Background: Long lasting insecticidal nets (LLIN) are one of the core components of global malaria prevention and control. The lifespan of LLIN varies widely depending on the population or environment, and randomized studies are required to compare LLIN in households under different field condition. This study investigated survival of different LLIN brands in Senegal.
Methods: 12,608 LLINs were distributed in 5 regions each stratified by rural and urban setting. As part of the longitudinal follow-up, 2222 nets were randomly sampled and monitored from 6 to 36 months. Using random effects for households, Bayesian model were allowed to estimate independent survival by net type and by area (rural/urban). The complement of survival, attrition and median survival time of each LLIN brand, was determined as those nets that were missing because they were reported given away, destroyed and thrown, or repurposed.
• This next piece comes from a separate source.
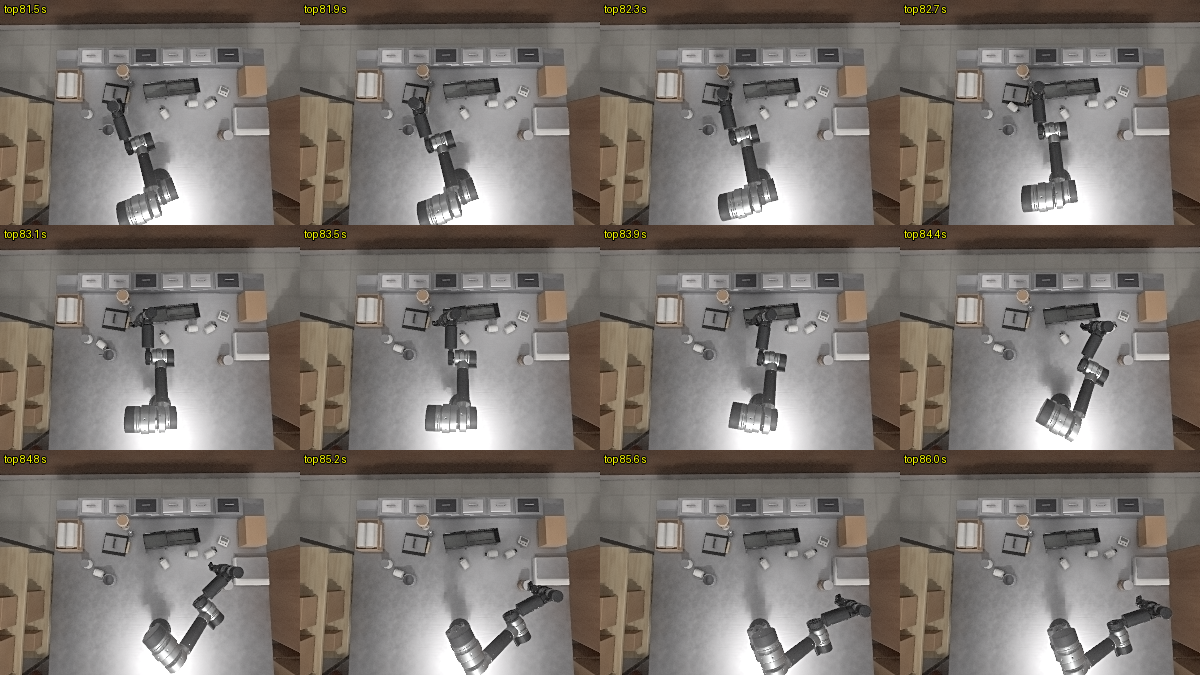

Results: Three net types had a proportion of survival above 80% after 24 months: Interceptor®87.8% (95% CI 80-93.4); conical PermaNet® 2.0 86.9% (95% CI 79.3-92.4) and Life Net® 85.6% (95% CI 75-93). At 36 months, conical PermaNet® 2.0 maintained a good survival rate, 79.5% (95% CI 65.9-88.8). The attrition due to redistributed nets showed that the two conical net types (PermaNet® 2.0 and Interceptor®) were more often retained by households and their median retention time was well above three years (median survival time =3.5 years for PermaNet® 2.0 and median survival time =4 years for Interceptor®). Despite this good retention, Interceptor® had a weak physical integrity and its median survival due to wear and tear was below three years (median survival time = 2.4 years). The odds ratio of survival was 2.5 times higher in rural settings than in urban settings (OR 2.5; 95% CI 1.7-3.7).
Conclusions: Differences in survival among LLIN may be driven by brand, shape or environmental setting. It appears that in Senegal, conical nets may be retained longer. This study suggests that a distribution of preferred LLIN brand, accompanied by good communication on care and repair, could lead to increased effective lifespan, and allow for longer intervals between universal coverage campaigns.